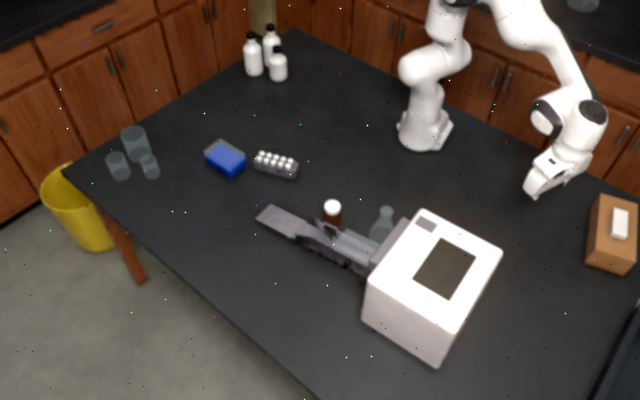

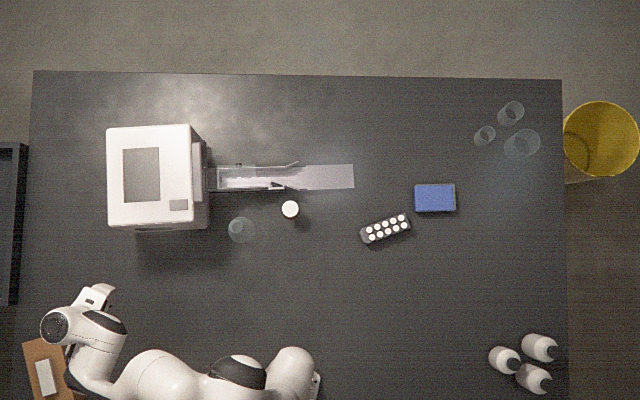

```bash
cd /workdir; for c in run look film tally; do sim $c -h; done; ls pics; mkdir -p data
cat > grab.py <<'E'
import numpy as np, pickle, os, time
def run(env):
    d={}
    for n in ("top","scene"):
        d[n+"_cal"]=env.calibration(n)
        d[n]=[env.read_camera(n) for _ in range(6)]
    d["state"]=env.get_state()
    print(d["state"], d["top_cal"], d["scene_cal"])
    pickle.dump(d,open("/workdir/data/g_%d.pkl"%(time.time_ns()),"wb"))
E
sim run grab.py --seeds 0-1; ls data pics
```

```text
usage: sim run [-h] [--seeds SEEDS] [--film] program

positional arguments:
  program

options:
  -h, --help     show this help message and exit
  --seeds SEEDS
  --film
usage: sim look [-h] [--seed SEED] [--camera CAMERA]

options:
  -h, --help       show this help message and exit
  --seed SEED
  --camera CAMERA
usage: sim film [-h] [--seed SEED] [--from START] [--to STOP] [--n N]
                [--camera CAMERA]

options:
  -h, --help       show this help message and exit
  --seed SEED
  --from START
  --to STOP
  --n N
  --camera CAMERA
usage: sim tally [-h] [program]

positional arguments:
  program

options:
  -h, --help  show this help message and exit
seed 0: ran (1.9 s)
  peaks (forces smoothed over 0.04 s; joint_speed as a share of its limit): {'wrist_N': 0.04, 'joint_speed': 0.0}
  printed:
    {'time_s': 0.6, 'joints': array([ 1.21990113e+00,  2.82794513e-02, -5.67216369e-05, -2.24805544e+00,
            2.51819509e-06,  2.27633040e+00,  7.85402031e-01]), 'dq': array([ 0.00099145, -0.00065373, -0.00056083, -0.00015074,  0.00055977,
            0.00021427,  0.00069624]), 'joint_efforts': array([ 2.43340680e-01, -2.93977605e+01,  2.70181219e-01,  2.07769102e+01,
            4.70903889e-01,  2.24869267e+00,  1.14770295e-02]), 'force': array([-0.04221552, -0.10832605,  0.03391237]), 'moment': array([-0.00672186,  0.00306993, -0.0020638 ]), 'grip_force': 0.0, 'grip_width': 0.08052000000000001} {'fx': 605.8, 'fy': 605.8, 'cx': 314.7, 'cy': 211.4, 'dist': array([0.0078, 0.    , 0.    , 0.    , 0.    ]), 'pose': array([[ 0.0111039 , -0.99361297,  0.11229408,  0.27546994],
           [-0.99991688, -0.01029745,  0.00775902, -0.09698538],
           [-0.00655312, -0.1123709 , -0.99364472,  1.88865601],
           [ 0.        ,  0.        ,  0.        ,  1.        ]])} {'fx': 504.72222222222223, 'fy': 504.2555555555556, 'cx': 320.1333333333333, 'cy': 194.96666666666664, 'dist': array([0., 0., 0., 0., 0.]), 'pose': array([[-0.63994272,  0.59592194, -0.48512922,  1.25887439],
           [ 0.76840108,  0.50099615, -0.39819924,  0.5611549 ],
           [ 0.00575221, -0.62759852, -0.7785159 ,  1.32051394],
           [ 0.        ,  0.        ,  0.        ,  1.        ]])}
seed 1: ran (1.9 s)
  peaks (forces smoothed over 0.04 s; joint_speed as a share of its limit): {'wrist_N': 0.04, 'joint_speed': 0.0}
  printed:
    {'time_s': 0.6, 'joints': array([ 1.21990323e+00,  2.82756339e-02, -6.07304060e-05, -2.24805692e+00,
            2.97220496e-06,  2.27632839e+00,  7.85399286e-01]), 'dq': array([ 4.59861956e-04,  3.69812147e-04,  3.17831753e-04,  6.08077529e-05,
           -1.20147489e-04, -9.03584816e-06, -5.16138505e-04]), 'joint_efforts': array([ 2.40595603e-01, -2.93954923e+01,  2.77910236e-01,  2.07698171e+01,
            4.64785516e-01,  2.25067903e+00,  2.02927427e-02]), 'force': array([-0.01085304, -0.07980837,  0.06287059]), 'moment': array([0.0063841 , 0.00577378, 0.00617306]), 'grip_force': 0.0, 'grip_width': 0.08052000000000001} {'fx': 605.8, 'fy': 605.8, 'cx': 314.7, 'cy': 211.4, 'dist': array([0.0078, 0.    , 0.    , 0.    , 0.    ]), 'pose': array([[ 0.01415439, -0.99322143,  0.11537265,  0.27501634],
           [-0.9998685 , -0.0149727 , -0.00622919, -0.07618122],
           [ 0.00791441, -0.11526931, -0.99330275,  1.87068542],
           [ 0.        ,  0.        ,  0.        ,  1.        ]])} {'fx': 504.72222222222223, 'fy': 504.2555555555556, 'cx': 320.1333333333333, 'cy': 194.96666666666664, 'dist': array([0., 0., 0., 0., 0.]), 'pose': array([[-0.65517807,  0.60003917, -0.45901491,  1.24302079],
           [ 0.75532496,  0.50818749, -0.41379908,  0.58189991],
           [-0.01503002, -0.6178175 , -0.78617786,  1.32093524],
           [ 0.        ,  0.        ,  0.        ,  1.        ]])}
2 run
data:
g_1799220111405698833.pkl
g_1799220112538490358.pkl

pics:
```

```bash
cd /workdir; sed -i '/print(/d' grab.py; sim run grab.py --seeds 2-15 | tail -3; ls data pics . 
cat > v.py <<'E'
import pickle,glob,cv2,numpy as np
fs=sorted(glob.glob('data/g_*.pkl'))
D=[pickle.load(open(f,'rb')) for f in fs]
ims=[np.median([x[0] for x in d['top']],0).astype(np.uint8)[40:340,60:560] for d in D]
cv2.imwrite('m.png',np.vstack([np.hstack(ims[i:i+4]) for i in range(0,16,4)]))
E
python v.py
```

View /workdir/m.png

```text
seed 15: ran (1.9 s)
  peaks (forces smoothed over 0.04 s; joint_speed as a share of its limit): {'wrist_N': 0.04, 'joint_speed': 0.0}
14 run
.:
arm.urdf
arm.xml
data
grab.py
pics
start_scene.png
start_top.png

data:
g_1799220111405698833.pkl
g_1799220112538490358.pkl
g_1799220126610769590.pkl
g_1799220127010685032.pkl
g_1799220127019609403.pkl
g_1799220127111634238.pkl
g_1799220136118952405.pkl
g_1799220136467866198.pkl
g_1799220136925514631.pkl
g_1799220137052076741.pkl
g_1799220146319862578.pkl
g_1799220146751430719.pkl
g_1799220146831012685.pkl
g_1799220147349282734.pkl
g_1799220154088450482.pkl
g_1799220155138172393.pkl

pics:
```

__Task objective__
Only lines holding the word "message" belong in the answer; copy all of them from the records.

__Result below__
  -h, --help     show this help message and exit
  -h, --help       show this help message and exit
  -h, --help       show this help message and exit
  -h, --help  show this help message and exit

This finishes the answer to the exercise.